I mentioned a little bit above about this. Some folks might get the mistake impression that I'm the one making all of these decisions. Given that I'm the guy that does most of the marking in Bugzilla and that I often talk about releases as though I'm solely responsible for everything ;-) this isn't the case at all. There are about a dozen of us that drive releases and we all play a role in the decisions. Some decisions are easy for one person to make, others require more than one person, or even most of the full group.
Definitely! That's why I'm so quick to request that information from the developers who requested the approval. I'll also consult with other developers, other drivers, and get actual testing from QA. Evaluating risk was much harder for me several years ago. It's gotten a lot easier though as I get to know which areas of the code are more or less stable, which developers have reputations for breaking or never breaking things, etc. There's no doubt, however, that I'm not as capable as almost everyone else on drivers and most of our developers at judging code change impact so I am very quick to ask for that information.
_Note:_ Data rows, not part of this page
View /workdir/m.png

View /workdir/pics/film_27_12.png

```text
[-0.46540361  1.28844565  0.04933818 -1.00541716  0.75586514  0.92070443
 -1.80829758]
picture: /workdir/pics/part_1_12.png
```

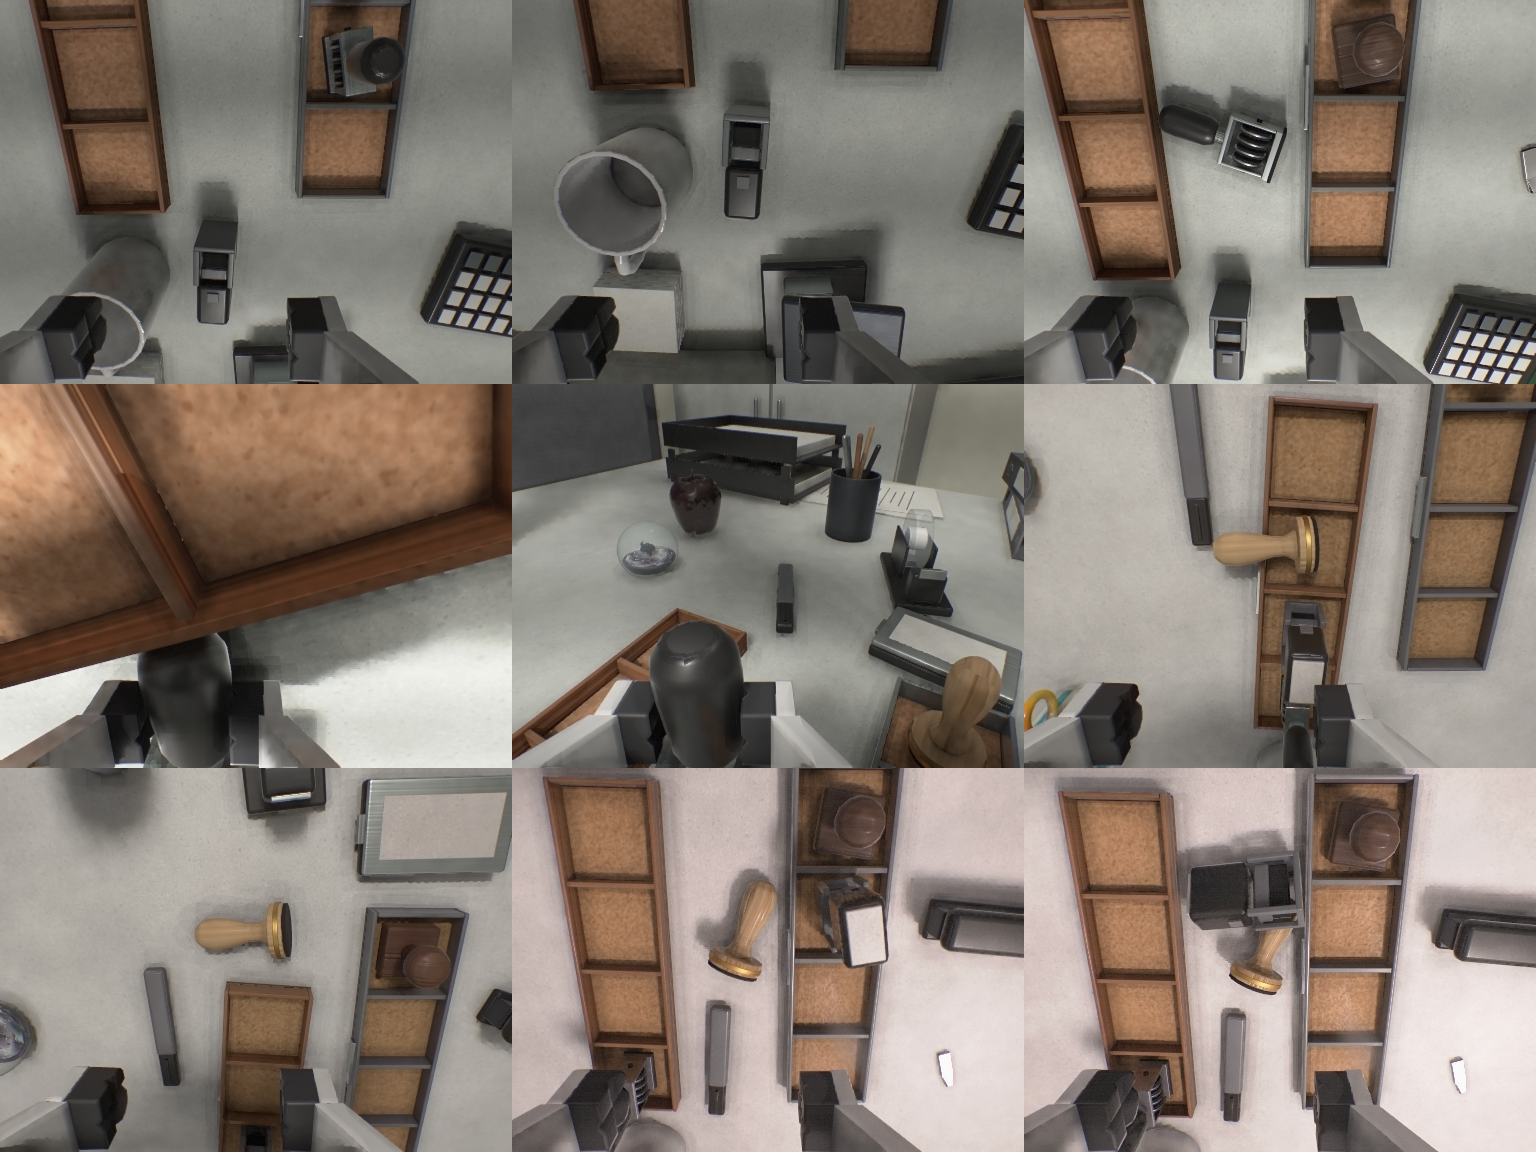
As a rule of thumb, if you're requesting approval for a change to land, you'll get a lot faster response from drivers (and especially me) if you include a risk assessment and any information about the testing you performed on the code you'd like to land.
z had only one question.
I'm not sure I'd agree with your characterization but maybe I can shed some light here. Yes, we are often delayed in our releases from what we publish in the developer roadmaps. First thing, though, is that the developer roadmaps, aren't necessarily commitments to consumers. They're developer roadmaps and they are designed to try to coordinate the contributions from a massive team of contributors from all across the globe. As we grow and our consumers, especially our distributors, and other large-scale customers, become more dependent on our releases, we're working to communicate our release plans better. In the end, though, we care a lot more about quality than we do about a few days or even weeks slip in our development schedule and I'm not ready to switch those priorities around. As for individual consumers waiting to download the next release, if you're looking to the developer roadmap for specific release dates, that's probably not a good idea. That page was designed as a resource for our developers and for other projects and organizations who were developing or deploying Mozilla-based applications, not as a public release date commitment.
Bernd asks a great couple of questions that I've done my best to answer honestly.
Usually when a release comes very close there is some hardcore reminder of bugs that don't get fixed even if they are marked as blocking and linked from tinderbox, how do you deal with them, does MoFo throw its internal resources on this?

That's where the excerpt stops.